As of 2005, PCI Express appears to be well on its way to becoming the new backplane standard in personal computers. There are several explanations for this, but the principal reason is that it was designed to be completely transparent to software developers - an operating system designed for PCI can boot in a PCI Express system without any code modification. Other secondary reasons include its enhanced performance and strong brand recognition. Almost all of the high end graphics cards being released today from ATI Technologies and NVIDIA use PCI Express. NVIDIA uses the high-speed data transfer of PCIe for its newly developed Scalable Link Interface (SLI) technology, which allows two graphics cards of the same chipset and model number to be run at the same time, allowing increased performance. ATI Technologies has also developed a dual-GPU system based on PCIe called Crossfire.

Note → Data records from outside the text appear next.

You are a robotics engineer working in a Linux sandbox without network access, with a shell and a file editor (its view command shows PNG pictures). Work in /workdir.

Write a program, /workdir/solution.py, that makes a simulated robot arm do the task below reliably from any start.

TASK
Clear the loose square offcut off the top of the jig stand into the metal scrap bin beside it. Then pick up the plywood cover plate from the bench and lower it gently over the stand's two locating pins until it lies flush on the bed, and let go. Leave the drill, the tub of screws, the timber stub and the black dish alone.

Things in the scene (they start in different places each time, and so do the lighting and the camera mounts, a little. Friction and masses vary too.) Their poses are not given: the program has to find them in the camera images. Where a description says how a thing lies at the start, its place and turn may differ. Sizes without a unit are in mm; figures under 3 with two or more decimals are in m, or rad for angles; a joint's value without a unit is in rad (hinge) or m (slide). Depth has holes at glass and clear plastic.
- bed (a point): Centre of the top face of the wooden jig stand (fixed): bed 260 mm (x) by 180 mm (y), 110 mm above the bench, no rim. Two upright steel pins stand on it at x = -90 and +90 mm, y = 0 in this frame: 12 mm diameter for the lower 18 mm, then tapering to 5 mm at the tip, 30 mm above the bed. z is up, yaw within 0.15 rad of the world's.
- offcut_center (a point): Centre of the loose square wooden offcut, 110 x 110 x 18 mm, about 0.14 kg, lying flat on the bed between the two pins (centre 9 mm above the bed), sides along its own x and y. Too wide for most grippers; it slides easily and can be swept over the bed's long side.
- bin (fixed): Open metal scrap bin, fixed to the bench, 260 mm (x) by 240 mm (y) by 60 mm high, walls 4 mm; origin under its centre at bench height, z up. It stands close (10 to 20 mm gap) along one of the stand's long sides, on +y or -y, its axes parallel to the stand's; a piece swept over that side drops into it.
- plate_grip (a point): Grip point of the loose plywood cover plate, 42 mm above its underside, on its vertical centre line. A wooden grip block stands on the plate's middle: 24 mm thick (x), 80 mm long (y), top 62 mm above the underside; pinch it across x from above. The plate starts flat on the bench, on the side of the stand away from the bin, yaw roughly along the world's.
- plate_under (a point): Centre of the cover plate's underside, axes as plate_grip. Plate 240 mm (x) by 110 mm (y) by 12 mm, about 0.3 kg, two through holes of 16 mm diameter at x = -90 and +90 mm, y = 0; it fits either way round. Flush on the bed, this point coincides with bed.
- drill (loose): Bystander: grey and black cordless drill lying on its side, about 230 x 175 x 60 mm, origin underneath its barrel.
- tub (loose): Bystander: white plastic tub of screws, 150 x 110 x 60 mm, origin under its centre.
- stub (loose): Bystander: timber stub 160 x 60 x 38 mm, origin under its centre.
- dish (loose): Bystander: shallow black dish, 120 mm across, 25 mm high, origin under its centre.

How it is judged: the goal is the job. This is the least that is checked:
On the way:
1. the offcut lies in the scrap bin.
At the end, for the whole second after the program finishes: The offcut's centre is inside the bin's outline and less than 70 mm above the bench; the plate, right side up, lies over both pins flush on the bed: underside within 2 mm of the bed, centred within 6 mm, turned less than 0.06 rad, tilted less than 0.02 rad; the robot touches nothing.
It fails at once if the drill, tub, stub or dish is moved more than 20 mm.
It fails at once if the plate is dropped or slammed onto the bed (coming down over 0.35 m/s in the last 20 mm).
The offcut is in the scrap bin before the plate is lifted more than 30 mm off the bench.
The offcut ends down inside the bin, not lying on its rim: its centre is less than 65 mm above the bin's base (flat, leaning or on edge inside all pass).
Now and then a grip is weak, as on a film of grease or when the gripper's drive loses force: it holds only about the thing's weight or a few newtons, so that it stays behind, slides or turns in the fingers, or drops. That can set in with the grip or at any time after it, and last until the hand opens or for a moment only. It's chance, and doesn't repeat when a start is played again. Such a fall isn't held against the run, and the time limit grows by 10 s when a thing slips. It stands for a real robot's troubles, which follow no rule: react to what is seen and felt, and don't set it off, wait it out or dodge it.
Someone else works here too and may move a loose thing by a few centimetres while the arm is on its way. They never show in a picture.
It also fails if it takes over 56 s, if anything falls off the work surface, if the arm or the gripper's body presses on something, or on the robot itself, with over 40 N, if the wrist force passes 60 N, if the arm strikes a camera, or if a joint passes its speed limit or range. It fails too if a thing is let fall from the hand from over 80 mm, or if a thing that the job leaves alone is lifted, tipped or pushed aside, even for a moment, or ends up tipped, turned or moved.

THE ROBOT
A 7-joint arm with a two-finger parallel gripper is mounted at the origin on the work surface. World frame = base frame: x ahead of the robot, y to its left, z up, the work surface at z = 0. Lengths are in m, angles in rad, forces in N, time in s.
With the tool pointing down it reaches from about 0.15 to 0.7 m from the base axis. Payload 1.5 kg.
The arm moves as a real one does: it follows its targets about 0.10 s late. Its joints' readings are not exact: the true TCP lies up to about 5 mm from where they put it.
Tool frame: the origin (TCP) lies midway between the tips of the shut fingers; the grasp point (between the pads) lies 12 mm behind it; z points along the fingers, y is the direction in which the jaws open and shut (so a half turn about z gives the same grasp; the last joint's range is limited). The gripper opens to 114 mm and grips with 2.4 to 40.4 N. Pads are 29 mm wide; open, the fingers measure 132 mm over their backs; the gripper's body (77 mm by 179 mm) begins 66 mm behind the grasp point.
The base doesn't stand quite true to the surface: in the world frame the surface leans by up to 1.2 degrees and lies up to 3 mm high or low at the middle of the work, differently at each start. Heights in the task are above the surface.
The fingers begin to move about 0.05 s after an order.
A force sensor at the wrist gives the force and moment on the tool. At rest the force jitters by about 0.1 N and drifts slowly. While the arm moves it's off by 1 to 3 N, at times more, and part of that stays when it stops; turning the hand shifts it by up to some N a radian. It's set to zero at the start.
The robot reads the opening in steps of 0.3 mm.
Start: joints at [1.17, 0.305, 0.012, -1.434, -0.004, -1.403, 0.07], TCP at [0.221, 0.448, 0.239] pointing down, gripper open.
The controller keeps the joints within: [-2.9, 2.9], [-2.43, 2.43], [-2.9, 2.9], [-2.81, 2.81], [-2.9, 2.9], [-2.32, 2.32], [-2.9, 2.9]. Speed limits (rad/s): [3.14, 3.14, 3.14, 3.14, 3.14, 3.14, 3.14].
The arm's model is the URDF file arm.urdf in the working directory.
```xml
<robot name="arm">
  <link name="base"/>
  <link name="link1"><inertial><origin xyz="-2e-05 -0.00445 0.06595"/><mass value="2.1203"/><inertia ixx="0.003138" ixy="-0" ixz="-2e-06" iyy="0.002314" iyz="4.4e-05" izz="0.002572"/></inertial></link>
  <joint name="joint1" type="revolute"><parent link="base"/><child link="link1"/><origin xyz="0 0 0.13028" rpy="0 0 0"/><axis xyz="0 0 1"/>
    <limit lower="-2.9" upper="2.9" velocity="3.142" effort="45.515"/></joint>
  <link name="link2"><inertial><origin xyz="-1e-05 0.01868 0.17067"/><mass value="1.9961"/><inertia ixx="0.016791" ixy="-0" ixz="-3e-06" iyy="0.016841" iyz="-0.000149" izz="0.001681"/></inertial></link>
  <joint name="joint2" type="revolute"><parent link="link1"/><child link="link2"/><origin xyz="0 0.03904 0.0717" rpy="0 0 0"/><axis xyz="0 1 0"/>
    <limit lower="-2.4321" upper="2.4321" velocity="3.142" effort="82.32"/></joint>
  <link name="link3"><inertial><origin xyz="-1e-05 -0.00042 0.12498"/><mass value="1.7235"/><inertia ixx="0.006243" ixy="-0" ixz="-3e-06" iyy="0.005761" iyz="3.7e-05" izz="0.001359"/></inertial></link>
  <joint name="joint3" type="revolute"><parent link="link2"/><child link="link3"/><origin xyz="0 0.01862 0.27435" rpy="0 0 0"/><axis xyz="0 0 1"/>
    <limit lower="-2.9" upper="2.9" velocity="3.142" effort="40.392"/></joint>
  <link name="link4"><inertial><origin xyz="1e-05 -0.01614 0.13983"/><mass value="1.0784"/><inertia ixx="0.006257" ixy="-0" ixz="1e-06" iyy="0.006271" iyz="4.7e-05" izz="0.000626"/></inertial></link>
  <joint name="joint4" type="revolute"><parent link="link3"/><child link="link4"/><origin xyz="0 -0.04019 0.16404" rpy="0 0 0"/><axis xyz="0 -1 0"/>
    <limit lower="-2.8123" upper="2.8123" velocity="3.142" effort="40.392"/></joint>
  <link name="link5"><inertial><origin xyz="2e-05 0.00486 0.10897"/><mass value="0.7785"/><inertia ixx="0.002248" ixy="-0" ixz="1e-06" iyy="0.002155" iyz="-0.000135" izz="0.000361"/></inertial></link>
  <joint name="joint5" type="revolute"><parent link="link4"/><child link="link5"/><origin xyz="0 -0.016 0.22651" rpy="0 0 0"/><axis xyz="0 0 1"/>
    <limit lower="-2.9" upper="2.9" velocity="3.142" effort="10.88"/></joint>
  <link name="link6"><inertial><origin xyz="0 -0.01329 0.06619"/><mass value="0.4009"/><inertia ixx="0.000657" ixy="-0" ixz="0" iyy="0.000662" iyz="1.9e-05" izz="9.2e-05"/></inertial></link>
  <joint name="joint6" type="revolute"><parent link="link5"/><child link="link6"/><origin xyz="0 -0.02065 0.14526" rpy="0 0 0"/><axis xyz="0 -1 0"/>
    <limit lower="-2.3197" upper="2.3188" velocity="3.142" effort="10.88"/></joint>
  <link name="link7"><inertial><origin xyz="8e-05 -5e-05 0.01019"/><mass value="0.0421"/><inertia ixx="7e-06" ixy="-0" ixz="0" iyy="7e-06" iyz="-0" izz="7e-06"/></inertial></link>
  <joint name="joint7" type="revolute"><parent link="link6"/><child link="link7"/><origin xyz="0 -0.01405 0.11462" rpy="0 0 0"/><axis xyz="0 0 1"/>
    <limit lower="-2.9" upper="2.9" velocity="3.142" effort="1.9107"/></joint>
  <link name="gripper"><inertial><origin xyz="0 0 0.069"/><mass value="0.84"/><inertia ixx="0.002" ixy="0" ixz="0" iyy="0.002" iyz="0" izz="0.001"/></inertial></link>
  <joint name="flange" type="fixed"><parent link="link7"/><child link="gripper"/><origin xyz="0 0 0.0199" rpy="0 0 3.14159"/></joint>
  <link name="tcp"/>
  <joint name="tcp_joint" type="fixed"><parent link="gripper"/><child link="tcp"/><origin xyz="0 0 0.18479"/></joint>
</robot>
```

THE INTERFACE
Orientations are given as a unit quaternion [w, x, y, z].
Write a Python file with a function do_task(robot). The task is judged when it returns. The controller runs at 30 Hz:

Most new Gigabit Ethernet chips and some 802.11 wireless chips also use PCI Express. Other hardware such as RAID controllers and network cards are also starting to make the switch. In 2005, Apple updated both the consumer iMac and workstation PowerMac to use PCI Express exclusively, hence supplanting the AGP and PCI-X connectivity that they had formerly utilized.

ExpressCard is just starting to emerge on laptops. The problem is many laptops only have one slot and it is difficult to give up the existing legacy Cardbus for the new ExpressCard slot. Desktops do not have this problem as they have multiple slots and can support PCI Express and the legacy PCI slots concurrently.